The silhouette of a figure appeared in the light, arms outstretched, cape held out wide. At first she thought it was one of the undain, a Lord maybe, come to claim them.
Then the light dimmed and she saw who it really was. The cape wasn't a cape; it was a tatty, smelly blanket. This was no undain; it was the beggar, Tom. He was screaming, but not from fear or pain. There was something like jubilation in his voice. Red light flared from his fingertips.
“Who is he?” asked Fer, watching in wonder.
“One of us, once,” said Catherine from beside her. “Things went badly for him and he lost his way, but he was remarkable. It's a sad story.”
“And what's he doing?”
“Holding back the flood. Come on, he's bought us the moments we need.”
Fer turned away as seething shadows began to wind around the light that was Tom. He surely couldn't hold them back for long. She didn't wait to find out. Running beside Catherine and the Lizard King, they emerged around the curve of the Library onto another wide square, stone-flagged and lined with more high buildings on all sides.
Catherine turned right and led them past one building, across a road, and then along the front of an ornate edifice, as grand as anything in Guilden. Fer thought the
re'd be guards on the doors, but they entered the building without anyone barring their way.
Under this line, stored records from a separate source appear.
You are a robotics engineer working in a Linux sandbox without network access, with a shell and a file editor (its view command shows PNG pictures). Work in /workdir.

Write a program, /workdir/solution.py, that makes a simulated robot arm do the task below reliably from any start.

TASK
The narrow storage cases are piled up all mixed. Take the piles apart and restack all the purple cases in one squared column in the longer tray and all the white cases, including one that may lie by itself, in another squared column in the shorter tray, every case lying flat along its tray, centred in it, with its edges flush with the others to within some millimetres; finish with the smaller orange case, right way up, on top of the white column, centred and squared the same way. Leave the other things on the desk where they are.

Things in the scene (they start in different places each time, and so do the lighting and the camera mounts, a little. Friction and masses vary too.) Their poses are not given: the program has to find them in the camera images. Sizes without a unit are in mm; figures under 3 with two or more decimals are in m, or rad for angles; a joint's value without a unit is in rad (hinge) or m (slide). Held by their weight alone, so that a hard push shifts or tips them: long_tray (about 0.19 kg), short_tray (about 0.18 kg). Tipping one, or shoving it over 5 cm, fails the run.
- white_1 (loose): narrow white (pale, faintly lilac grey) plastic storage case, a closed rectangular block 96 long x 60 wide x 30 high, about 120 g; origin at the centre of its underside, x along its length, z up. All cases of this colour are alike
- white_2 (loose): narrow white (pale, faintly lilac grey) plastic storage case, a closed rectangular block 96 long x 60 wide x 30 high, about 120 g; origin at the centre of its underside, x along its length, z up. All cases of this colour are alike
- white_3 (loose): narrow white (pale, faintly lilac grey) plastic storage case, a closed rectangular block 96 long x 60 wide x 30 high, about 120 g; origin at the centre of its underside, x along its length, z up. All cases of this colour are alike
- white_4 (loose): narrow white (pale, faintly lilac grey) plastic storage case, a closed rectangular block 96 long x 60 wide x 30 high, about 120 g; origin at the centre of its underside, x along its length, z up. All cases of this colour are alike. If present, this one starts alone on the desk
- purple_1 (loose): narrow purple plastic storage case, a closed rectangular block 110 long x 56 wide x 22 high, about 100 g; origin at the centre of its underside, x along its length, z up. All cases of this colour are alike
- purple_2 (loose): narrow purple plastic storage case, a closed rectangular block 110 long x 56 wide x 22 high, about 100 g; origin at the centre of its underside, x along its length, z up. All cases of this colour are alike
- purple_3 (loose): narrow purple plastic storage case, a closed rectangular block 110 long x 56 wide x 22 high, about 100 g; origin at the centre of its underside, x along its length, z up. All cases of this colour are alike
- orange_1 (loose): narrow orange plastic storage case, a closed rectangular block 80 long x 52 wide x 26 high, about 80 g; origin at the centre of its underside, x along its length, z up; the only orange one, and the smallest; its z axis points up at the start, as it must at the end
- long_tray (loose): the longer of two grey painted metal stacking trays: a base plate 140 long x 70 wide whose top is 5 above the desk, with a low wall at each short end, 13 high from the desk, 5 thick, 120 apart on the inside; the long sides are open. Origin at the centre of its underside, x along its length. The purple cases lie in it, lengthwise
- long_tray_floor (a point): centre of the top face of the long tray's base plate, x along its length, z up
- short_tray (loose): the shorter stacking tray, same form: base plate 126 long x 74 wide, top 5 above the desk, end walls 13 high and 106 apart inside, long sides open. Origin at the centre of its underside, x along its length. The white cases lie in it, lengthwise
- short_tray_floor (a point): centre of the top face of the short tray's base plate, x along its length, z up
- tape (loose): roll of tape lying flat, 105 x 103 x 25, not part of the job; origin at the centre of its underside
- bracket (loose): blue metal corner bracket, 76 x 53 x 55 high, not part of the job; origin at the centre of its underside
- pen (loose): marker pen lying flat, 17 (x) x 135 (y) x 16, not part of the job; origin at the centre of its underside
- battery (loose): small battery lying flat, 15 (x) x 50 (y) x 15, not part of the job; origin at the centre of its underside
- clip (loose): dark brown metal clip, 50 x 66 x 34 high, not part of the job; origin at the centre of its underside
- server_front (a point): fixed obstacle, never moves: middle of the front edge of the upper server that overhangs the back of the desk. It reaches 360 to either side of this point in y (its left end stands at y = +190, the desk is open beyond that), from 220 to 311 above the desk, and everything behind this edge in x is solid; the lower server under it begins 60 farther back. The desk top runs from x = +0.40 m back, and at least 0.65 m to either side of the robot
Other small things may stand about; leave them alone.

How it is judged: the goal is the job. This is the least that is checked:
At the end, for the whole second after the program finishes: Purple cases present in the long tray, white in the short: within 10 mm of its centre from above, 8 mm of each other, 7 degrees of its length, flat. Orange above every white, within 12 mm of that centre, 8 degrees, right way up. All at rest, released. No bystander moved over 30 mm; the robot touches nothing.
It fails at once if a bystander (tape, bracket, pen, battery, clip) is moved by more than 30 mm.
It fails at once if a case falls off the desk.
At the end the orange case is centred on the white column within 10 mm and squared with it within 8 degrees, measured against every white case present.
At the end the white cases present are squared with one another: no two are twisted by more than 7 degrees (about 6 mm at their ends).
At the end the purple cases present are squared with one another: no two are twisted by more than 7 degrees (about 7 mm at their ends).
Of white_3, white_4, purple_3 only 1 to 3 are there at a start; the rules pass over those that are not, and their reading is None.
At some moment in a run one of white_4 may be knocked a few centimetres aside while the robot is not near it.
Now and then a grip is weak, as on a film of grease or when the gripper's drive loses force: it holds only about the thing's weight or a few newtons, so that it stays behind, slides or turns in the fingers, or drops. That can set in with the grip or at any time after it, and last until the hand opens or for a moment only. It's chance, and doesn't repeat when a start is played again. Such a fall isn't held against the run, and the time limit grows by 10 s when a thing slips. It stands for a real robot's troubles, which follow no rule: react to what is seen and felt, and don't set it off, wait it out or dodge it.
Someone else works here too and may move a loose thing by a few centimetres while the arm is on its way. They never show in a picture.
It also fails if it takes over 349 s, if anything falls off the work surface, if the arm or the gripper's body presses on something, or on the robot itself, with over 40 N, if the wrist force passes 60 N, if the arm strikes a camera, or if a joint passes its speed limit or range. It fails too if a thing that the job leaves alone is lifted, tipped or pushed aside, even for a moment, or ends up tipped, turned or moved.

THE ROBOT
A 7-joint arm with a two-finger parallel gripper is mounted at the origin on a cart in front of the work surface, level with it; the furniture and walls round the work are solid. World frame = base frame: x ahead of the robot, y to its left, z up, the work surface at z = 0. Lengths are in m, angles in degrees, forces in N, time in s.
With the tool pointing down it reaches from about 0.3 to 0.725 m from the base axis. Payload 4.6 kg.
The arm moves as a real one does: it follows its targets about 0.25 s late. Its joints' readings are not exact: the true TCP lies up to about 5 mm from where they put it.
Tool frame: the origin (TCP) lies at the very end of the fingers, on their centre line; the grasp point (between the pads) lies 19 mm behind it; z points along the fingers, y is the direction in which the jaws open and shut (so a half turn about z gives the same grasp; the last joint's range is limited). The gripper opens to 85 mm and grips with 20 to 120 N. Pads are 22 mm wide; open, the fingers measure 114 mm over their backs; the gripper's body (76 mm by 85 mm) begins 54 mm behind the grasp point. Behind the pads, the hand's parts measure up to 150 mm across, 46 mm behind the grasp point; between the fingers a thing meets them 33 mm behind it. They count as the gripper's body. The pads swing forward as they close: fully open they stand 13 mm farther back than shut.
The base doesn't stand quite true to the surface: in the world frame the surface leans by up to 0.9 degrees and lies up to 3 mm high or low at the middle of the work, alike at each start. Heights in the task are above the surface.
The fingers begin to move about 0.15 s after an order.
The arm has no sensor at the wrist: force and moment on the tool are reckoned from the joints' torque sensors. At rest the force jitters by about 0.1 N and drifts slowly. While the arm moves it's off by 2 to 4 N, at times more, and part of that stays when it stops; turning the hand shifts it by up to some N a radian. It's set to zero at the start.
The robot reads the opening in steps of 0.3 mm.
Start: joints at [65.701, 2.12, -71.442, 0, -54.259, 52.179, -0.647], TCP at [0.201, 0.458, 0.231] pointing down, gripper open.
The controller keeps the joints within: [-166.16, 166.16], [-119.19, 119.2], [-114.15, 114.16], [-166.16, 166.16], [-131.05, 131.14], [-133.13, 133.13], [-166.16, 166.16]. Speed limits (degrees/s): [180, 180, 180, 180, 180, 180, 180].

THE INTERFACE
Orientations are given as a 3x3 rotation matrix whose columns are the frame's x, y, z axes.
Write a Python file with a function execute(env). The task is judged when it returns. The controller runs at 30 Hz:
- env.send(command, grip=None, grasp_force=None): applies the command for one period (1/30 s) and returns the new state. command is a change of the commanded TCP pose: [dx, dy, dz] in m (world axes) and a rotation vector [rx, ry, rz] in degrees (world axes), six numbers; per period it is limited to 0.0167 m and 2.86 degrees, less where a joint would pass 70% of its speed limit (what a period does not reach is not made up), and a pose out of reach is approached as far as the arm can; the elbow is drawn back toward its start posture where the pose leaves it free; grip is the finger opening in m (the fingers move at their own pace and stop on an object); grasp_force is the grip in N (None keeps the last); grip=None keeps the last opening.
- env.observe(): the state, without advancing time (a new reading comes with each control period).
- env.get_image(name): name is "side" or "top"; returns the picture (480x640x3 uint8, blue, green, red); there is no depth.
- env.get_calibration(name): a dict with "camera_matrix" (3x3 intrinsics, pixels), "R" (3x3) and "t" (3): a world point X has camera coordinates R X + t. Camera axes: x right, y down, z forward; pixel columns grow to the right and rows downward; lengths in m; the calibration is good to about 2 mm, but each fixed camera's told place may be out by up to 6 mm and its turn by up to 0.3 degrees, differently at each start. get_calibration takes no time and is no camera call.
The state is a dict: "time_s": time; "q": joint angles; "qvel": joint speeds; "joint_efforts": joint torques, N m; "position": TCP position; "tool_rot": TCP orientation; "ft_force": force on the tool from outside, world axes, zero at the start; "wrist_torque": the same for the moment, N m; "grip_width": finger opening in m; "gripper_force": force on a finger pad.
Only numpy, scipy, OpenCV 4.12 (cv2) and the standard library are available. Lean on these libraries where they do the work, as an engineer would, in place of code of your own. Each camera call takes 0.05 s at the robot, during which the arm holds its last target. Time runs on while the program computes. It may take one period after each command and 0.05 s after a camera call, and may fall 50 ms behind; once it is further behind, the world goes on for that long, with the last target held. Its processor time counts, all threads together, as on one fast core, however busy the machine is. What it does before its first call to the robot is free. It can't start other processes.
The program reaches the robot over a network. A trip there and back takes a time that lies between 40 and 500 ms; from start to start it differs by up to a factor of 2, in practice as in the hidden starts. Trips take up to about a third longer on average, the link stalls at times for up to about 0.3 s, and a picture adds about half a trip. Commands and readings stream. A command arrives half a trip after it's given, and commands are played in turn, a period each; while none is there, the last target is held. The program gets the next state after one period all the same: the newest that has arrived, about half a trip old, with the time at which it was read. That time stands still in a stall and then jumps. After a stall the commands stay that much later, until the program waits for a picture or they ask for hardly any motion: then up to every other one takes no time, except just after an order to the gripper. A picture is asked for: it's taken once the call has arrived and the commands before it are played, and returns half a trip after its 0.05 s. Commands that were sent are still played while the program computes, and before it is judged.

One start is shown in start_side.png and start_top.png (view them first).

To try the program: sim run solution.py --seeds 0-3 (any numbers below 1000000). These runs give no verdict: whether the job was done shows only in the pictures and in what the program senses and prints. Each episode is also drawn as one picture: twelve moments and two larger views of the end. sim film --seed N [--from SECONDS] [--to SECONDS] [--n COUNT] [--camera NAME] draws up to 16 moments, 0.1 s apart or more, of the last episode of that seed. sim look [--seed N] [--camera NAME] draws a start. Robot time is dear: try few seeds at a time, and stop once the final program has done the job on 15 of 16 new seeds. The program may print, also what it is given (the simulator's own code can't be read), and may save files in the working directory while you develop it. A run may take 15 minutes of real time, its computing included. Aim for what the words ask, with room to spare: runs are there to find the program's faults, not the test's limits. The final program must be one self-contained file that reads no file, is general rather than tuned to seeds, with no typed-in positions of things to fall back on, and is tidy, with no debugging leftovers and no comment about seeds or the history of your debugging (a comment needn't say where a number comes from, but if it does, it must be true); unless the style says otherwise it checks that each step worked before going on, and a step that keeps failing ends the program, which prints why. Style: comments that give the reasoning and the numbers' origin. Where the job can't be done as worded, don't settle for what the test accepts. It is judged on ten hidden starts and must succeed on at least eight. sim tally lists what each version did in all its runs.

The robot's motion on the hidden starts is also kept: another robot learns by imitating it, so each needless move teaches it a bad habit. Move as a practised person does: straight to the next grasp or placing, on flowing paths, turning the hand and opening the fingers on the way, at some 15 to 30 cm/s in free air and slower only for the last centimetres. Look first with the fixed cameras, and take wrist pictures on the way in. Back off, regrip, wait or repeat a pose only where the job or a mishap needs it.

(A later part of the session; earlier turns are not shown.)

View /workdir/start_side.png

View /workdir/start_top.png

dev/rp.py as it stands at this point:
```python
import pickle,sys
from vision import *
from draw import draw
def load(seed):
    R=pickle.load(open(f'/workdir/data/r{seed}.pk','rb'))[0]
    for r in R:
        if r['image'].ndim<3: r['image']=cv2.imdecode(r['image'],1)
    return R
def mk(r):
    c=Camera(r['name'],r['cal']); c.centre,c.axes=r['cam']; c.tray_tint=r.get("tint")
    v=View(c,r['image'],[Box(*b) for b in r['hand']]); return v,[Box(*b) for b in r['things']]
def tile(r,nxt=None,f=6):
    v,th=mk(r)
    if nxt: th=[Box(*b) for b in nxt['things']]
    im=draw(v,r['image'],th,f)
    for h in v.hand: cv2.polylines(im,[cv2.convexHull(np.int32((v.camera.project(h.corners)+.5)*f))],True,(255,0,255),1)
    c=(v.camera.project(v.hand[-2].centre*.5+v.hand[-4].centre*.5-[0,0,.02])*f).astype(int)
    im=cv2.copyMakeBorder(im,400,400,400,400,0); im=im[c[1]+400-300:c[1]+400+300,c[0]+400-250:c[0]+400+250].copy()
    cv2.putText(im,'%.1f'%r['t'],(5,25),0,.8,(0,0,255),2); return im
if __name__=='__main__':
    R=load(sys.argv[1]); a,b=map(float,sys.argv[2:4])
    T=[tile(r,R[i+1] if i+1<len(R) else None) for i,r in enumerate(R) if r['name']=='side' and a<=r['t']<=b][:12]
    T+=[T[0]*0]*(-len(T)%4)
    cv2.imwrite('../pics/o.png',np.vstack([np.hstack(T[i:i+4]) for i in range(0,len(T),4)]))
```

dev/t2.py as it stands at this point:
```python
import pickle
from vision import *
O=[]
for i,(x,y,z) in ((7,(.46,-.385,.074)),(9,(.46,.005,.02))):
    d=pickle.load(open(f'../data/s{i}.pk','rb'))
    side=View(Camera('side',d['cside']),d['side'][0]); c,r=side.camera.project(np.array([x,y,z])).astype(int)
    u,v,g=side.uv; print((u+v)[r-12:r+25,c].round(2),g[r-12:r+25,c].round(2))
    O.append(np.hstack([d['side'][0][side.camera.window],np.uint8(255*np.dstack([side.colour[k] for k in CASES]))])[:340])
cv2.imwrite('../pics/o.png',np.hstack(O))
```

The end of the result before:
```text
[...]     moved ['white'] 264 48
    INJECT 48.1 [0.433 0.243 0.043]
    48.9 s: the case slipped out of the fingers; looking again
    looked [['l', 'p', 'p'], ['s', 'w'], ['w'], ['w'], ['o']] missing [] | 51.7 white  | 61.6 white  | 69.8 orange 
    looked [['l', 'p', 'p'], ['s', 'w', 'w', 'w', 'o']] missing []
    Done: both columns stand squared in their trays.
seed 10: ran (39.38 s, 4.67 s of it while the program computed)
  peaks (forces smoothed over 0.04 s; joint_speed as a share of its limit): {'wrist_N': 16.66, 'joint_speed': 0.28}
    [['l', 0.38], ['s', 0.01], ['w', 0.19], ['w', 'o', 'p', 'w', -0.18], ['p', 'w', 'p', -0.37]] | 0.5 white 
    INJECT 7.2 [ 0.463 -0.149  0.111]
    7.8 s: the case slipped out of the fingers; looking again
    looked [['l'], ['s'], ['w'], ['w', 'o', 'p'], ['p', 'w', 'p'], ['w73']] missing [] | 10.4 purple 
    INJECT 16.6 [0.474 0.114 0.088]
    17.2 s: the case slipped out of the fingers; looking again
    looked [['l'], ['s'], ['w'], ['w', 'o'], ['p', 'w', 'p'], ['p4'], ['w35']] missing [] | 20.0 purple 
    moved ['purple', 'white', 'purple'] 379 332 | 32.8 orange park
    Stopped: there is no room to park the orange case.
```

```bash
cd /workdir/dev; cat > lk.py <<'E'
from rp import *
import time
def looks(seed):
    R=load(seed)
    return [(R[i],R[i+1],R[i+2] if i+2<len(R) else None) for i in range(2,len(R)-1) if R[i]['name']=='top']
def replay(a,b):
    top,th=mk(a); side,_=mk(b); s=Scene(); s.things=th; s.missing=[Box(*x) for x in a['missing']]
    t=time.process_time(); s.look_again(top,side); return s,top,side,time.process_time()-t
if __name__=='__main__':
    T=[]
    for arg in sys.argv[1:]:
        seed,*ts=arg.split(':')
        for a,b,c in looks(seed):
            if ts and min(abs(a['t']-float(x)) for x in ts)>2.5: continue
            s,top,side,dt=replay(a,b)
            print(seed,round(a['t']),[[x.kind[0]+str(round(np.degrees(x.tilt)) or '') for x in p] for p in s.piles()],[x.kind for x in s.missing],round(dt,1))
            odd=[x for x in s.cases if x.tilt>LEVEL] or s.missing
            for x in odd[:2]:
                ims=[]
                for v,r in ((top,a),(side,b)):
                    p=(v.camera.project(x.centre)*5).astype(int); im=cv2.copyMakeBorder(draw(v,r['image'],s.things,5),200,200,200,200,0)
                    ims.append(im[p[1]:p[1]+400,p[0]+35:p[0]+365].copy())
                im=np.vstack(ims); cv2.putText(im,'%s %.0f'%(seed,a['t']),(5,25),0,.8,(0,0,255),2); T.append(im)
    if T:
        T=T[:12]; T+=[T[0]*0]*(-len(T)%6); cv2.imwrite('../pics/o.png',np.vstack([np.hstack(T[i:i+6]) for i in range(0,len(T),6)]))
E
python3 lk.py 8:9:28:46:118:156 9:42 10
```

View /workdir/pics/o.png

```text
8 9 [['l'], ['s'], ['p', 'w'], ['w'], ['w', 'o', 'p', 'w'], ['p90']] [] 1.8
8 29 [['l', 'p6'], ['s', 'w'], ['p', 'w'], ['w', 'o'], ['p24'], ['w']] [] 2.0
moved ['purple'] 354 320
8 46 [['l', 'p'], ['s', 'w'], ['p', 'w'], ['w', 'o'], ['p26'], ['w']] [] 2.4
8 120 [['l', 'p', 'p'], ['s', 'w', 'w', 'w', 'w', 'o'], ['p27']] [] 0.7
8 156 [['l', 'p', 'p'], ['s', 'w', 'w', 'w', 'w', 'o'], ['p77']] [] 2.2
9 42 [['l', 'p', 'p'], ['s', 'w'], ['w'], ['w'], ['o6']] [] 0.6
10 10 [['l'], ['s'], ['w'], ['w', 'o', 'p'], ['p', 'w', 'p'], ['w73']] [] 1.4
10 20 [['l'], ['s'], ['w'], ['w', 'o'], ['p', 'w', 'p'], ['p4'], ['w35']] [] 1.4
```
“Which way?” asked Fer. The interior of the building was more dazzling than the outside, every surface decorated, the stone carved, the floor patterned, the glass of the windows coloured, the ceilings painted with golden stars. The occasional beauties of this world still surprised her. Everywhere, for some reason, were images of bees, like some magical rune worked through the fabric of the building. If she understood it properly, this was where rules were made, where the equivalent of the Doge sat. But it was an older, stronger, deeper power they sought.
“Downstairs,” said Catherine. “Follow me.”
They clattered down stairs that spiralled into the ground. Occasionally they passed startled denizens of the Town Hall who clutched papers to their chest as they threw themselves out of the way. Some shouted angrily, but they were people rather than undain and didn't try to stop them. More cries and howls echoed from above and Fer knew, without needing to see, that these were the monsters, in pursuit of their quarry.
They reached a grey metal door. Catherine translated the words painted upon it. No Entry. Authorized Personnel Only. From what little Fer had seen of this world there were doors like this everywhere, and it was through them that the truly interesting things were to be found. A little box of buttons and blinking lights was affixed to the wall beside it.
“Can we open it?” asked Fer.
After a moment, Fer heard the tinny voice of the bookwyrm. “Yes, yes, just a moment. I'm working on it.” This time, however, the voice was coming from a tiny grille on the lock rather than the phone.
Puzzled, Fer looked to the Lizard King for an answer. “The creature jumped between the machines?”
“It's in both, the phone and the security systems of the building. Different copies of itself. It's everywhere.”
She was still having trouble understanding how such a thing was possible. “Yes. Of course.”
“Hurry, please,” said Catherine, peering upward as if she could see through the stone ceiling. “They are very near.”